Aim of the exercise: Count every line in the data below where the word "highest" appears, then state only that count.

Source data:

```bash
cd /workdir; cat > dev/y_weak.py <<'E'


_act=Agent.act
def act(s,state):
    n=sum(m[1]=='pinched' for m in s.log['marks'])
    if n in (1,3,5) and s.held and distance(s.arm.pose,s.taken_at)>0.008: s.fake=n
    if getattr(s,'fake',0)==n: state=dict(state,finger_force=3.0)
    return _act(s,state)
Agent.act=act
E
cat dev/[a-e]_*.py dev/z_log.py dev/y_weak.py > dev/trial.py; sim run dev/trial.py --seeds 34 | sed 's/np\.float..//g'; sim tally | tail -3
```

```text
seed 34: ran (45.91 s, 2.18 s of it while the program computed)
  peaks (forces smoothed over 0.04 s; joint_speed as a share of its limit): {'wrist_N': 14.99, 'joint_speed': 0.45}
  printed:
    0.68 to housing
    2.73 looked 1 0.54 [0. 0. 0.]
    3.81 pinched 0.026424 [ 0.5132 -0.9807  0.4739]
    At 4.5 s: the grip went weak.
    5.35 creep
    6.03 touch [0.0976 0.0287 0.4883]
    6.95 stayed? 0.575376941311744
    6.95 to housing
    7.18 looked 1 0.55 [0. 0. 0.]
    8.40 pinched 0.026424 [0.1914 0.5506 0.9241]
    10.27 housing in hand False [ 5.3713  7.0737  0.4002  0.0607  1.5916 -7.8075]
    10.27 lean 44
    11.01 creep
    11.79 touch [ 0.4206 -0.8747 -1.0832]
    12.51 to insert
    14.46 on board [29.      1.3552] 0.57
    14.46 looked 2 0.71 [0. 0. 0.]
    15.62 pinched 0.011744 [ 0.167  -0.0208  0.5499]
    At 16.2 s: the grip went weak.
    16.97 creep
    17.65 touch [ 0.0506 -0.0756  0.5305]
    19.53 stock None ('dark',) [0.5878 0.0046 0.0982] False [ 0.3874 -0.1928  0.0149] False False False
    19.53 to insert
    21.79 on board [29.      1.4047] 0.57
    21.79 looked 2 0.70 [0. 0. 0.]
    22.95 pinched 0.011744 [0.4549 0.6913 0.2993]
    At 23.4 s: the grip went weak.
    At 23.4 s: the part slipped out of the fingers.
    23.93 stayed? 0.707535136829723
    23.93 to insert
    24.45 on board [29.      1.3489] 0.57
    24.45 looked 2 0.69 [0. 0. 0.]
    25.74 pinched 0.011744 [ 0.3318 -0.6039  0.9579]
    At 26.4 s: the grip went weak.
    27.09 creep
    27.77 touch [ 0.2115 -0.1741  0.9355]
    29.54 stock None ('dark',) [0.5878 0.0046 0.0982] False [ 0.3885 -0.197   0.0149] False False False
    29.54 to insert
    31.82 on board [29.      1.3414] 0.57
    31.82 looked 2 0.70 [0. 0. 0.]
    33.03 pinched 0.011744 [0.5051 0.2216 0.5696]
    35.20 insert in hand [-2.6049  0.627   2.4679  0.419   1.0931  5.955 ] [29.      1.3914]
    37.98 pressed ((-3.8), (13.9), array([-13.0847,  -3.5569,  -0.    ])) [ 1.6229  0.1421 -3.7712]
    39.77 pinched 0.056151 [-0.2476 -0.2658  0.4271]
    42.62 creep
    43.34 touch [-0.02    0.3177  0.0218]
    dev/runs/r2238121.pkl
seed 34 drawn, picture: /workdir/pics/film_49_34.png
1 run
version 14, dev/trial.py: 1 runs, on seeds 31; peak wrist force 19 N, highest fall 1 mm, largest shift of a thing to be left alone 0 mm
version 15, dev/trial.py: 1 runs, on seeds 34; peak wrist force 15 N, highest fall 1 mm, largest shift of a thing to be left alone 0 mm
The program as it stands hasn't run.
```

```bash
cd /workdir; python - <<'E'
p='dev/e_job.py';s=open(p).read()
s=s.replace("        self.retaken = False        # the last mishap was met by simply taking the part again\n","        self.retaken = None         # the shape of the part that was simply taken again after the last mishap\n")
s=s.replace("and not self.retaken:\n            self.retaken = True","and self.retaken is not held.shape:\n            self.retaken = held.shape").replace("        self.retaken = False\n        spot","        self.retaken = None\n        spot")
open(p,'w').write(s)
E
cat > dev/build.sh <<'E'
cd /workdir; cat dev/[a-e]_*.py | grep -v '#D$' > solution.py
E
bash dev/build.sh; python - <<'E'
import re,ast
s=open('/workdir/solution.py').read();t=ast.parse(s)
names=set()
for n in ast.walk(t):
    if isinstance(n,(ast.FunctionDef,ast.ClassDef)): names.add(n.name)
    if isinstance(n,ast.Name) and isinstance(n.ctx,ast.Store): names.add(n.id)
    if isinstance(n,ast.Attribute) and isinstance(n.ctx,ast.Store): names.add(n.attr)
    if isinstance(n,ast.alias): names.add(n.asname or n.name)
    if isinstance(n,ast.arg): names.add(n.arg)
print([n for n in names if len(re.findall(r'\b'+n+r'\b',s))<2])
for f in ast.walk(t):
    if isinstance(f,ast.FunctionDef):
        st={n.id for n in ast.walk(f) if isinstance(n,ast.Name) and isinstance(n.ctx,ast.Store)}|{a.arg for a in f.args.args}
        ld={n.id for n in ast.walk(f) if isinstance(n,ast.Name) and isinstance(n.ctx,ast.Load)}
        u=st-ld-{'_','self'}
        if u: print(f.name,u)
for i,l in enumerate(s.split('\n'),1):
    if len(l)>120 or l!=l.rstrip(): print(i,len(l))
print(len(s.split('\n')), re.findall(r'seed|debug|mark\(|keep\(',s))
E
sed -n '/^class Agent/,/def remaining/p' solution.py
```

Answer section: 2